A couple hours later, their players and coaches milled about in the locker room wondering how this went so wrong. Sure, Georgia was much more talented. In fact, the Bulldogs played with roughly 70 players rated four- or five-stars to TCU’s 17.

But the Frogs (13–2) had beaten more talented squads all season. They walloped Oklahoma, won at Texas and knocked off Michigan in the CFP semifinal. They had stormed back to win five games after trailing in the second half.

They were college football’s comeback kids, the great underdog story of 2022, the Cinderella that the sport needed.

And then, in stunning fashion, the Goliath of Georgia reminded David of its strength, power and speed.

The Bulldogs’ defense held Duggan and TCU to one early touchdown and nothing more.

Kohjiro Kinno/Sports Illustrated

“Obviously, they have really good players,” Duggan said. “I bet they’ve got a top-10 recruiting class every year. They develop them and have a really good coaching staff. That’s a good recipe for success.”

Talent isn’t the only explanation for this dreadful outing. Riley says Georgia made adjustments to a secondary that had struggled in its last two games against LSU and Ohio State.

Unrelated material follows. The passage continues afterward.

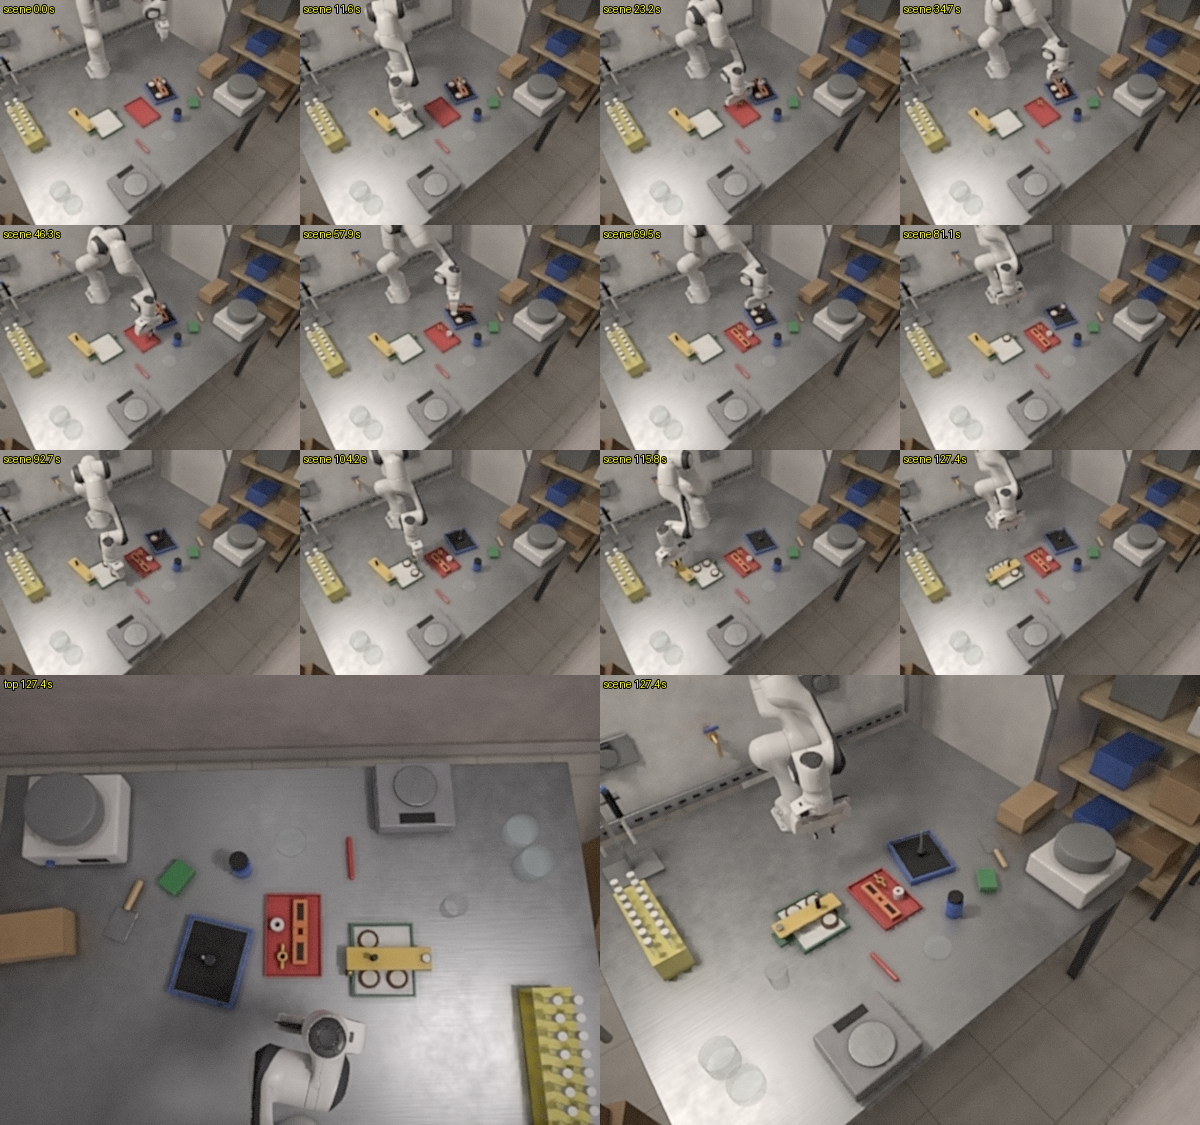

“They did a good job mixing up coverages,” he says. “They did a good job of fixing some things on the back end. A lot of different coverages, a lot of variety, trying to probably confuse Max. They did a good job.”

Duggan completed just 14 passes for 152 yards, threw two interceptions and didn’t toss a touchdown. The Bulldogs held TCU to 188 yards of offense, or about 300 yards shy of its season average.

Georgia showed coverages that Horned Frogs players saw on film but then, just before the snap, changed its secondary looks, says Duggan. “They had a good scheme of baiting me on stuff.”

There was something else, too. The Frogs’ offensive line folded against Georgia’s defensive front. “We won up front,” quips UGA defensive coordinator Will Muschamp. “That’s what happened.”

So, just like that, the fairy-tale story of 2022 TCU ended. Down went David. So long, Cinderella. And there, in the tunnel, the parade of purple-clad players and coaches made their 100-step march.

“When you take one on the chin, it’s always tough,” Riley says as he approaches the buses for the trip back to Fort Worth. “Remarkable season. So much to be proud of. Unprecedented. After the sting of this fades away, they’re all going to realize that.”